UNITED STATES
                       SECURITIES AND EXCHANGE COMMISSION
                             WASHINGTON, D.C. 20549


                                    FORM 8-K


                             CURRENT REPORT PURSUANT
                          TO SECTION 13 OR 15(d) OF THE
                         SECURITIES EXCHANGE ACT OF 1934


        Date of report (Date of earliest event reported): April 21, 2003



                        ENTERPRISE PRODUCTS PARTNERS L.P.
             (Exact Name of Registrant as Specified in Its Charter)



            DELAWARE                      1-14323                 76-0568219
(State or Other Jurisdiction of         (Commission            (I.R.S. Employer
 Incorporation or Organization)         File Number)         Identification No.)


                 2727 NORTH LOOP WEST, HOUSTON, TEXAS 77008-1044
               (Address of Principal Executive Offices) (Zip Code)

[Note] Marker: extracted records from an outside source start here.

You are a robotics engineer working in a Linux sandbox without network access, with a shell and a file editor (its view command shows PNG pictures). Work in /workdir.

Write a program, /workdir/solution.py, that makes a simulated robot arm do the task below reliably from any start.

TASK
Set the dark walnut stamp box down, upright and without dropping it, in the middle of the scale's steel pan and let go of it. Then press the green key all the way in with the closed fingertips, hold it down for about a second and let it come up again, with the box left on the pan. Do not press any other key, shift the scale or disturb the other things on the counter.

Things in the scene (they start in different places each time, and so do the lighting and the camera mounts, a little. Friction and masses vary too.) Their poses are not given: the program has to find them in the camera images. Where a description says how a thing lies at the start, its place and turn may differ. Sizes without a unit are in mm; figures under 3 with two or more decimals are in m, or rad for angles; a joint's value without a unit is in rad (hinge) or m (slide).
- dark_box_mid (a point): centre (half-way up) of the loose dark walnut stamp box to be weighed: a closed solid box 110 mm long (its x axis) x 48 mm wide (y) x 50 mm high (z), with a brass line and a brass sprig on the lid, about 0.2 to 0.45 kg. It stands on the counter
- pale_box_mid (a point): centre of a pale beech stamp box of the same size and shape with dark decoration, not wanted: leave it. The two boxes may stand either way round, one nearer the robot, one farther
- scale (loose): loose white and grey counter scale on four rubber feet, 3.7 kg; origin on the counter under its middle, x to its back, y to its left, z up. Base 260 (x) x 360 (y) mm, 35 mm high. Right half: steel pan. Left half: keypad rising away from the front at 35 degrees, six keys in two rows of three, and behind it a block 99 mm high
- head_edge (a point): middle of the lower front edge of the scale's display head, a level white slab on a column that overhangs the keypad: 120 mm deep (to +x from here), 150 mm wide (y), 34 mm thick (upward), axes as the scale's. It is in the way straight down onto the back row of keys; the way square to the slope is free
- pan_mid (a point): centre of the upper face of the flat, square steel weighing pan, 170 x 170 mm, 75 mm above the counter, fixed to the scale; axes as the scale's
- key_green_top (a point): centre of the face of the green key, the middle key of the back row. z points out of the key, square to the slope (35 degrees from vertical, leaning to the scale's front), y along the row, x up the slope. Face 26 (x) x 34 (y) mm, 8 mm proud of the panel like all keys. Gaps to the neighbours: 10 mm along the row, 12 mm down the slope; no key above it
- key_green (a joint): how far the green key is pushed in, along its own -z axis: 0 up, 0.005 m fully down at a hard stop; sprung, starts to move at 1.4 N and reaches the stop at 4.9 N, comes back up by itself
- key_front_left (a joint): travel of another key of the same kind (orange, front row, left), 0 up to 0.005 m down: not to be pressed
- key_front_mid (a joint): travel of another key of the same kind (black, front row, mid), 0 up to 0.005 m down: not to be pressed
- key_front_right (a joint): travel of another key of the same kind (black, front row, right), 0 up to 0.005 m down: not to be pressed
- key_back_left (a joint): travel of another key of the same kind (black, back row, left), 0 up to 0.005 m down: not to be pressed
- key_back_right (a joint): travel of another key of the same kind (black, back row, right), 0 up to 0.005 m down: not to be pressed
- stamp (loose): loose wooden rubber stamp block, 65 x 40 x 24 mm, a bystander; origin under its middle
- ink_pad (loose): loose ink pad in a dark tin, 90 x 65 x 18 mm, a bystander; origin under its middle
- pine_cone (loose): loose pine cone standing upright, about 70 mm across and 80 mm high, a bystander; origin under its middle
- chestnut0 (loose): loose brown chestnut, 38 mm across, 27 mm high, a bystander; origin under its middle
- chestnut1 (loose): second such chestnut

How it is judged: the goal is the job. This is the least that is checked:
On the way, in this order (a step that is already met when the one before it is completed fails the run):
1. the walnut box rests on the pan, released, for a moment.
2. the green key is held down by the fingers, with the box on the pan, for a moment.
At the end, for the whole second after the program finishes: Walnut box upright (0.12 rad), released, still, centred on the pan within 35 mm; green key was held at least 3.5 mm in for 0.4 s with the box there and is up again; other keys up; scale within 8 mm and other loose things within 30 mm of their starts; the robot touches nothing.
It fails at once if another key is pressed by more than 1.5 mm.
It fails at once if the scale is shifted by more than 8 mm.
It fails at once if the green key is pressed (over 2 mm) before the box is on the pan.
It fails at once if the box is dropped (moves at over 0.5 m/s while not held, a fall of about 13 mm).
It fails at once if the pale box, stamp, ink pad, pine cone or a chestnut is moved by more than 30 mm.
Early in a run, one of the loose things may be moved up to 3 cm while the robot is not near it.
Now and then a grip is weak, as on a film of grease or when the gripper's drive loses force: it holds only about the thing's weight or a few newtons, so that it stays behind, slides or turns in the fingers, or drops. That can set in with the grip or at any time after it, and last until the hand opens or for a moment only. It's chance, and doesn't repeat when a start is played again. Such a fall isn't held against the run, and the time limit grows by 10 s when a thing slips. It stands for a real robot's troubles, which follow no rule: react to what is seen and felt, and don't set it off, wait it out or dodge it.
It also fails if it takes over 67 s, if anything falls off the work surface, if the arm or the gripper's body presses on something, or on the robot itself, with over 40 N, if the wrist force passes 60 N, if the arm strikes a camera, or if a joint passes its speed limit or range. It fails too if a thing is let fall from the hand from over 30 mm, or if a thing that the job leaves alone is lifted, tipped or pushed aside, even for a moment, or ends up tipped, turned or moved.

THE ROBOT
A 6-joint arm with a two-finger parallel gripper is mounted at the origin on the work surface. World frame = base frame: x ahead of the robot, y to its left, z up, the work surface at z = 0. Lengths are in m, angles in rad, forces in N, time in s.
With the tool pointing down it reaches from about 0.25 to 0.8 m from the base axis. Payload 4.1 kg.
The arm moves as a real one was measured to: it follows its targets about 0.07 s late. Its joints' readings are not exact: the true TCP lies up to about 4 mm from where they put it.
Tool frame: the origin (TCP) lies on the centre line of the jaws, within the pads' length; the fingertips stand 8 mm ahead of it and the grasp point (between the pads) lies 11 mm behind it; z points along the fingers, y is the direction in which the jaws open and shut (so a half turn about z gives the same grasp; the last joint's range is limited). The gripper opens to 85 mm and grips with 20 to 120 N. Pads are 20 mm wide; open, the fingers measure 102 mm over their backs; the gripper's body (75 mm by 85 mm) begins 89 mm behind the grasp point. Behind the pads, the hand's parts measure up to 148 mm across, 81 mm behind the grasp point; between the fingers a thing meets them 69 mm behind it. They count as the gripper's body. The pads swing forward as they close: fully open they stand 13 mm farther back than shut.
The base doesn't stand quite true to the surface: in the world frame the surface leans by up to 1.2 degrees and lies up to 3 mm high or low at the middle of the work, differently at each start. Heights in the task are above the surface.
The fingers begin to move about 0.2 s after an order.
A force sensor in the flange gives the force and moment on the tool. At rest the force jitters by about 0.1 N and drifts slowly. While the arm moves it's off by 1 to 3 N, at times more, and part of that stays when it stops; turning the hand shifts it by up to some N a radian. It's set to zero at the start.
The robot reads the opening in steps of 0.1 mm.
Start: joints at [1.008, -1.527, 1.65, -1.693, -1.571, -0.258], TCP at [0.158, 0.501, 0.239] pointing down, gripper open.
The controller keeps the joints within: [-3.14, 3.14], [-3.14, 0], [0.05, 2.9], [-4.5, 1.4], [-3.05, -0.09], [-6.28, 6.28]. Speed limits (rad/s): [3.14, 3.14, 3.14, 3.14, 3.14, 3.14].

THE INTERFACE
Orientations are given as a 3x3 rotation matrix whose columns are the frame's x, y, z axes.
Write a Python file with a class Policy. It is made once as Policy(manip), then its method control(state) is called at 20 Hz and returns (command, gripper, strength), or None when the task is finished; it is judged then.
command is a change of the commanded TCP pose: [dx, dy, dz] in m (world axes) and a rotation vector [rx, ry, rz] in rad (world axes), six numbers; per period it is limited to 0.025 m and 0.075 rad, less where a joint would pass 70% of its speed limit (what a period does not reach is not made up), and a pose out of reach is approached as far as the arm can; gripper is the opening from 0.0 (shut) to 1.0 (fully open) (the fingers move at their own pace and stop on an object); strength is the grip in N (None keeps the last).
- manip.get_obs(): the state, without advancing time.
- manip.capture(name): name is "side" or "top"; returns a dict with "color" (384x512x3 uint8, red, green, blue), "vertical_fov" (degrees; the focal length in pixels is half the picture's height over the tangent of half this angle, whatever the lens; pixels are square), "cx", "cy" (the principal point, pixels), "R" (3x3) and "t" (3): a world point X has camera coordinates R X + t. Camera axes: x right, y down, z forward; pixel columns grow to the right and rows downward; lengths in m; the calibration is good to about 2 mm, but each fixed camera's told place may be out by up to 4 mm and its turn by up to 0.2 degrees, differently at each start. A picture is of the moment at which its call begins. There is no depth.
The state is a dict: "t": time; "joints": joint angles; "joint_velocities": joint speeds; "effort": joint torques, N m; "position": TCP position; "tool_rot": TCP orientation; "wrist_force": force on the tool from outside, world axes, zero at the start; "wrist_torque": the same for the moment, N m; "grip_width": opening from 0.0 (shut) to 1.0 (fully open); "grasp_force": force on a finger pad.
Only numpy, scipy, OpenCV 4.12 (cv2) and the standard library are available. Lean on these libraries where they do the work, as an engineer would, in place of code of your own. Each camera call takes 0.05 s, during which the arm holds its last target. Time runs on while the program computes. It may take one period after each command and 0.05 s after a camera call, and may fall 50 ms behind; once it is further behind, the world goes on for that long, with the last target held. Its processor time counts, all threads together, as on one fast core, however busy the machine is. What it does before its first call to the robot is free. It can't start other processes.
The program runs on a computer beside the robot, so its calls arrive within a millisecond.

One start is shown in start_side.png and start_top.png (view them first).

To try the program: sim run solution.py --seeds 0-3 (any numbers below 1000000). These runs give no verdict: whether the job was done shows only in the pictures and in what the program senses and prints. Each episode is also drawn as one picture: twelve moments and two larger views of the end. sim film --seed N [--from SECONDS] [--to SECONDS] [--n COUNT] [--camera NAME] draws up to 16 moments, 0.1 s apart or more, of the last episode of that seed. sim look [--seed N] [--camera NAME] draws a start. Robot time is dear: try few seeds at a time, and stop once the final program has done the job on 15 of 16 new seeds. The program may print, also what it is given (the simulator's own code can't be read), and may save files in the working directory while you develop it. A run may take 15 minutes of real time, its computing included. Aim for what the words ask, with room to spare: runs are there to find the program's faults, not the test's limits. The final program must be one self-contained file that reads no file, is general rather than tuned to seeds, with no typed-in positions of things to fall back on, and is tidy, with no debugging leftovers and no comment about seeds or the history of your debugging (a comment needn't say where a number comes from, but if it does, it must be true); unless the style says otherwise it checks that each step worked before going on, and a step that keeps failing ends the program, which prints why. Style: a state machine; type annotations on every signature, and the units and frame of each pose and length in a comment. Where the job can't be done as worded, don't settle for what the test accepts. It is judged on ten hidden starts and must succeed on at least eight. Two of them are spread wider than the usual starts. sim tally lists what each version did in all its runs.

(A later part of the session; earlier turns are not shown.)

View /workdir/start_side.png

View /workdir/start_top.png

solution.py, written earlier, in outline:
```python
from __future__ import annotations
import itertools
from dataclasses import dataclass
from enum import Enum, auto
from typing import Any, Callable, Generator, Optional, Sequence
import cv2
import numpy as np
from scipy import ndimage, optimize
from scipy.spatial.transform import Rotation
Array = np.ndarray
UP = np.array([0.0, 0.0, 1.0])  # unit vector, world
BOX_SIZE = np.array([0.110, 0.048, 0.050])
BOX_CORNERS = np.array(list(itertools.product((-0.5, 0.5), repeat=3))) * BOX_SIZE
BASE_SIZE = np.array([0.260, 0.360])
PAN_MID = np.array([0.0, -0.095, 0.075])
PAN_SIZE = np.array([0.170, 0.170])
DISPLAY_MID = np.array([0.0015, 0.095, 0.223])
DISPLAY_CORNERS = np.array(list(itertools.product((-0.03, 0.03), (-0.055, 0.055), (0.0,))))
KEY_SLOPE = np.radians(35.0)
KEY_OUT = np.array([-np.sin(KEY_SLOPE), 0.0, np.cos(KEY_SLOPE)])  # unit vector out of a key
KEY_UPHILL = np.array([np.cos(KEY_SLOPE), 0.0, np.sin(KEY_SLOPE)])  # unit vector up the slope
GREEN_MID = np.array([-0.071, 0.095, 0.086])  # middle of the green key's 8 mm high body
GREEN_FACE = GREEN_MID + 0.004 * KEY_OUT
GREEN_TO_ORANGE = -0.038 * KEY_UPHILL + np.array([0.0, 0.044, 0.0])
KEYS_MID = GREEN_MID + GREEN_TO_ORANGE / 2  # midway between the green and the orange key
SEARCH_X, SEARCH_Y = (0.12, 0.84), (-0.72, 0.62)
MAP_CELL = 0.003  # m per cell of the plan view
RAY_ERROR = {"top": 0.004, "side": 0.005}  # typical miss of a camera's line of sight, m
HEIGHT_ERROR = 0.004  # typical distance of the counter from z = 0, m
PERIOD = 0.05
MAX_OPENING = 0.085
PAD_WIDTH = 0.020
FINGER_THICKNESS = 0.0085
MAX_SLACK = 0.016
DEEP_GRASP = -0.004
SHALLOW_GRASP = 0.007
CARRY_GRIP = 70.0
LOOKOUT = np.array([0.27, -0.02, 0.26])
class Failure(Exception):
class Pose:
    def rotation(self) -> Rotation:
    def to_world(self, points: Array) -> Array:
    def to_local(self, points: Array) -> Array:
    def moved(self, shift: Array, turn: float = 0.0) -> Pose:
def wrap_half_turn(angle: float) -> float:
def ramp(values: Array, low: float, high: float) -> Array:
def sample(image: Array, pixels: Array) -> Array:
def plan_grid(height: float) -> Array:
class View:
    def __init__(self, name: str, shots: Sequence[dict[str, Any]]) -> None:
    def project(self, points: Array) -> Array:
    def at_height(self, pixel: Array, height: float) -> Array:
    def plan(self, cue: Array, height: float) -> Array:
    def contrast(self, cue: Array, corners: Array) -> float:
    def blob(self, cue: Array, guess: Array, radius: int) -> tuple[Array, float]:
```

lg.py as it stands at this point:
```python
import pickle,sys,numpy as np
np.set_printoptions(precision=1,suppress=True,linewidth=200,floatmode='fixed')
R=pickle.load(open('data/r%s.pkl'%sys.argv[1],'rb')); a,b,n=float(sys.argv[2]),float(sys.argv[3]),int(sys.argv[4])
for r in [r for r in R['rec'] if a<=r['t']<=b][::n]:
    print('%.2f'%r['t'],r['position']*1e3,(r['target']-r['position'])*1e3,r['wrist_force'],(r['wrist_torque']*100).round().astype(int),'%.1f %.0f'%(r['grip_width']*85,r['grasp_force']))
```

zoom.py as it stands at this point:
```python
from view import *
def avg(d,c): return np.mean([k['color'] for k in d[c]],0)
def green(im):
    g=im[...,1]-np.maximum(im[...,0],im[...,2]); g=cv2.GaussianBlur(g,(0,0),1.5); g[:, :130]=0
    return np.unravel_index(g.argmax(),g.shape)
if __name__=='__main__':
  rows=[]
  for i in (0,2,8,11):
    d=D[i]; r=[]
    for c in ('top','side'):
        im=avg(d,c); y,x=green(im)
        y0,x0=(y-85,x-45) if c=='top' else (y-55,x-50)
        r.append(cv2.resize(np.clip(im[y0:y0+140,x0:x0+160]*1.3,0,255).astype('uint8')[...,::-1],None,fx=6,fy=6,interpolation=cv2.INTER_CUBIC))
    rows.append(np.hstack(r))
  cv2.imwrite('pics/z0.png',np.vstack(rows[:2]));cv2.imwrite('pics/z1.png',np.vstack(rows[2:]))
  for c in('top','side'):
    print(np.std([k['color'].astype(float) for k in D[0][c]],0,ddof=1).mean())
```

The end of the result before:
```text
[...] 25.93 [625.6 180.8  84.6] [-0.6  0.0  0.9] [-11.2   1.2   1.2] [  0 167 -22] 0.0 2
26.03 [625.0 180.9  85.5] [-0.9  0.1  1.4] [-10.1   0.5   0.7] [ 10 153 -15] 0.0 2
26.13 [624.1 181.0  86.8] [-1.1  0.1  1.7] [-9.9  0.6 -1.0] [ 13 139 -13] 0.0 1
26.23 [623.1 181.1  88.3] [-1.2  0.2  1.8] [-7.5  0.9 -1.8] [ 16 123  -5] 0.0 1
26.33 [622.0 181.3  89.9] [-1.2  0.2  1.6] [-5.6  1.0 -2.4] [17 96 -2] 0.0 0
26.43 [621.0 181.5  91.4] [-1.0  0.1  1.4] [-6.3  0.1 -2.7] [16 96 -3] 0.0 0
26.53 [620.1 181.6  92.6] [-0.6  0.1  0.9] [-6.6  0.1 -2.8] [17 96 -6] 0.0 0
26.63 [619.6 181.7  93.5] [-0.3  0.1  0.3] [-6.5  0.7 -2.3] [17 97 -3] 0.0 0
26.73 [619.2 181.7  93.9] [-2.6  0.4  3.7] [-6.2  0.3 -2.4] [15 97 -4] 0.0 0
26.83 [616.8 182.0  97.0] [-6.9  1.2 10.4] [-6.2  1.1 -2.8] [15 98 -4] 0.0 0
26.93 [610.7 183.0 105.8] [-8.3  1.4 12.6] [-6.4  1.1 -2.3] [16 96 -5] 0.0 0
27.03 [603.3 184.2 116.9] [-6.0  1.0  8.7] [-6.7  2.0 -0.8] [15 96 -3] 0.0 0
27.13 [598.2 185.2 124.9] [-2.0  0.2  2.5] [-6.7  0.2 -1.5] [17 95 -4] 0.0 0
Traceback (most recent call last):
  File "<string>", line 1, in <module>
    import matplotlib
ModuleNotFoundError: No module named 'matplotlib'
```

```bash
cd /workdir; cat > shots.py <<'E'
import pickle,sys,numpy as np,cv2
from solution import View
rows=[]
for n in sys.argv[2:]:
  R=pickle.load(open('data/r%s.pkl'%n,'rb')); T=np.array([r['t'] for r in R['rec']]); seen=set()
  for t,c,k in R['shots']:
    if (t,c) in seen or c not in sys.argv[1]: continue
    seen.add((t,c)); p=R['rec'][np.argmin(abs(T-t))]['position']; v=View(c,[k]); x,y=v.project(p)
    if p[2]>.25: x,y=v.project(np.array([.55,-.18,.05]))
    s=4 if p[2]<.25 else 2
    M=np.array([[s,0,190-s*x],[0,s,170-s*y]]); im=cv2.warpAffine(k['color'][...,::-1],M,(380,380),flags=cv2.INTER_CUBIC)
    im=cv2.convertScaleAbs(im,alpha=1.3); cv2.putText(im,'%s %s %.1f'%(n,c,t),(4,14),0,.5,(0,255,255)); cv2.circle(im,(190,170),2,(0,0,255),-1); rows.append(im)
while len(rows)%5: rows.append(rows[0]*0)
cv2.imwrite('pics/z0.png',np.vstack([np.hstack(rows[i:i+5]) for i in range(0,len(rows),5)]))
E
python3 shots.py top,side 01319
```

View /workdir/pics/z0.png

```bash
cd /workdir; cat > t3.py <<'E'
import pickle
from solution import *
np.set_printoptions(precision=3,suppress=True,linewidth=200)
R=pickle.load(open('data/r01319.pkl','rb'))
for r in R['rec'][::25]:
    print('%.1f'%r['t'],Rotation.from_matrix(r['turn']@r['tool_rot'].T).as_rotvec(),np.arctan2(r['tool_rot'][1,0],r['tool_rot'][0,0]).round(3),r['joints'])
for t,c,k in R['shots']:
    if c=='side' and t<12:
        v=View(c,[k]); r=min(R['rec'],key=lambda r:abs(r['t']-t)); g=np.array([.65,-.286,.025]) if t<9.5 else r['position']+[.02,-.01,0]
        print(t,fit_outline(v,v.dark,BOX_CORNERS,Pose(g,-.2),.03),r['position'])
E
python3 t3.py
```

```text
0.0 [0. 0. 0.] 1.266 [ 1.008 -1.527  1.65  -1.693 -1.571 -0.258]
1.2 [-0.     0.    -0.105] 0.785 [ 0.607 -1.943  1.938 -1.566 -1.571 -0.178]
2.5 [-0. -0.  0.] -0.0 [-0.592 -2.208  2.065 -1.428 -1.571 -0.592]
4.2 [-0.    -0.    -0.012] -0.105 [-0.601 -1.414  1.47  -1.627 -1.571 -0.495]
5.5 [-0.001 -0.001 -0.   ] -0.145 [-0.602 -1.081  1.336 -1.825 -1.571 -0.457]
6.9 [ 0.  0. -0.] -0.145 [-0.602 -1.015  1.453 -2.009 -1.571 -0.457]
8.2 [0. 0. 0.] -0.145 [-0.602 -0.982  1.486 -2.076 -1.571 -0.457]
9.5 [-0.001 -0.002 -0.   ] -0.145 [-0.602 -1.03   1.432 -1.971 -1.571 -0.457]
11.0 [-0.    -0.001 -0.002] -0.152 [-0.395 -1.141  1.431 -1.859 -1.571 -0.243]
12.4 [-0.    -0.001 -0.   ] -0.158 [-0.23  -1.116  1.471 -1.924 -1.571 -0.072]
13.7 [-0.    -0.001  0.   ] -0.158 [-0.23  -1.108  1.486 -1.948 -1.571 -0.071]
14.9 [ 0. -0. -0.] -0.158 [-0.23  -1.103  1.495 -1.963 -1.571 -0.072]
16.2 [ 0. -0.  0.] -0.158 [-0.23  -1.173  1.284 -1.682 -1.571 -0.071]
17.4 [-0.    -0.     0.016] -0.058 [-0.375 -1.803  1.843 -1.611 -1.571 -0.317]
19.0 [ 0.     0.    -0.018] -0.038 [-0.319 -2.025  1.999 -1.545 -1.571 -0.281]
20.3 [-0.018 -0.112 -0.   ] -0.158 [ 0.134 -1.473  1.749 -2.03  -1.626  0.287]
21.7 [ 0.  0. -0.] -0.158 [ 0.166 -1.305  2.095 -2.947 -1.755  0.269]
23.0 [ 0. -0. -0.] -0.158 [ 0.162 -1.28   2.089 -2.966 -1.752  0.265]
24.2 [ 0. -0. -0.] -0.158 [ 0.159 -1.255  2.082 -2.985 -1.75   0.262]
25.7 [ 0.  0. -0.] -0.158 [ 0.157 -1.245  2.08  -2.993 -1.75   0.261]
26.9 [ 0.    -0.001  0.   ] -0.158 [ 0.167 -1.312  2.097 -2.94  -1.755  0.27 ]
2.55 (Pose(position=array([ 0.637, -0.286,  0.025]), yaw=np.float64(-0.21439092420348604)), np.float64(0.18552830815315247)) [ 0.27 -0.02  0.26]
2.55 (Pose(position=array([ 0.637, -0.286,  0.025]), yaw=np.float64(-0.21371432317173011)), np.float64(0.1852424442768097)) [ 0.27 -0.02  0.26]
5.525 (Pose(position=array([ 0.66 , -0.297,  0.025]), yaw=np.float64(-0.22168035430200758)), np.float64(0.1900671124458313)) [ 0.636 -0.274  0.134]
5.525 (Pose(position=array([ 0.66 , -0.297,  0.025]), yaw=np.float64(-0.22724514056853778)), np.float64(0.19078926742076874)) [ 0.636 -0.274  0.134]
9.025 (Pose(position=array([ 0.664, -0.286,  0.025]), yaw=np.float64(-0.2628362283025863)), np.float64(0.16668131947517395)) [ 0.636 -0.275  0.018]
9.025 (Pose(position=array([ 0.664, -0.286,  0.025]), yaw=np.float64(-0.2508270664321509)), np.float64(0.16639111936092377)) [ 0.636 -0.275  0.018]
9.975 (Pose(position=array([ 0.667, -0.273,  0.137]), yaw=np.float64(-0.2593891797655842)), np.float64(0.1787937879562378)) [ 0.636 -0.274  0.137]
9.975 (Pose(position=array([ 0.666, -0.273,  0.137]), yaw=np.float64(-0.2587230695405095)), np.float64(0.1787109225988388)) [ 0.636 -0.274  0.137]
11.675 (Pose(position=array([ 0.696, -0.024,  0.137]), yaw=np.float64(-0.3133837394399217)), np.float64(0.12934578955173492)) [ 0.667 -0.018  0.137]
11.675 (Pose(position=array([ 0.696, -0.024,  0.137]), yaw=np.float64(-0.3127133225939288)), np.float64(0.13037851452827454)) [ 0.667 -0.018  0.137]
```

                                 (713) 880-6500
              (Registrant's Telephone Number, including Area Code)

ITEM 5. OTHER EVENTS.

      On April 21, 2003, Amendment No. 2 to Enterprise Products Partners
L.P.'s  and Enterprise Products Operating L.P.'s Registration Statement on Form
S-3 (Registration Nos. 333-102778 and 333-102778-01) (the "Registration
Statement") was declared effective by the Securities and Exchange Commission.
Enterprise Products Partners L.P. is filing this Current Report on Form 8-K to
incorporate by reference the following information related to certain experts:


                                     EXPERTS

      The (1) consolidated financial statements of GulfTerra Energy Partners,
L.P. ("GulfTerra"), (2) financial statements of Poseidon Oil Pipeline Company,
L.L.C. ("Poseidon") and (3) combined financial statements of El Paso
Hydrocarbons, L.P. and El Paso NGL Marketing Company, L.P. (the "Companies") all
incorporated in the Prospectus dated April 21, 2003 included in the Registration
Statement by reference to Enterprise Products Partners L.P.'s Current Reports on
Form 8-K dated April 20, 2004 for (1) and (2) and April 16, 2004 for (3), have
been so incorporated in reliance on the reports (which (i) report on the
consolidated financial statements of GulfTerra contains an explanatory paragraph
relating to GulfTerra's agreement to merge with Enterprise Products Partners
L.P. as described in Note 2 to the consolidated financial statements, (ii)
report on the financial statements of Poseidon contains an explanatory paragraph
relating to Poseidon's restatement of its prior year financial statements as
described in Note 1 to the financial statements, and (iii) report on the
combined financial statements of the Companies contains an explanatory paragraph
relating to the Companies' significant transactions and relationships with
affiliated entities as described in Note 5 to the combined financial statements)
of PricewaterhouseCoopers LLP, independent accountants, given on the authority
of said firm as experts in auditing and accounting.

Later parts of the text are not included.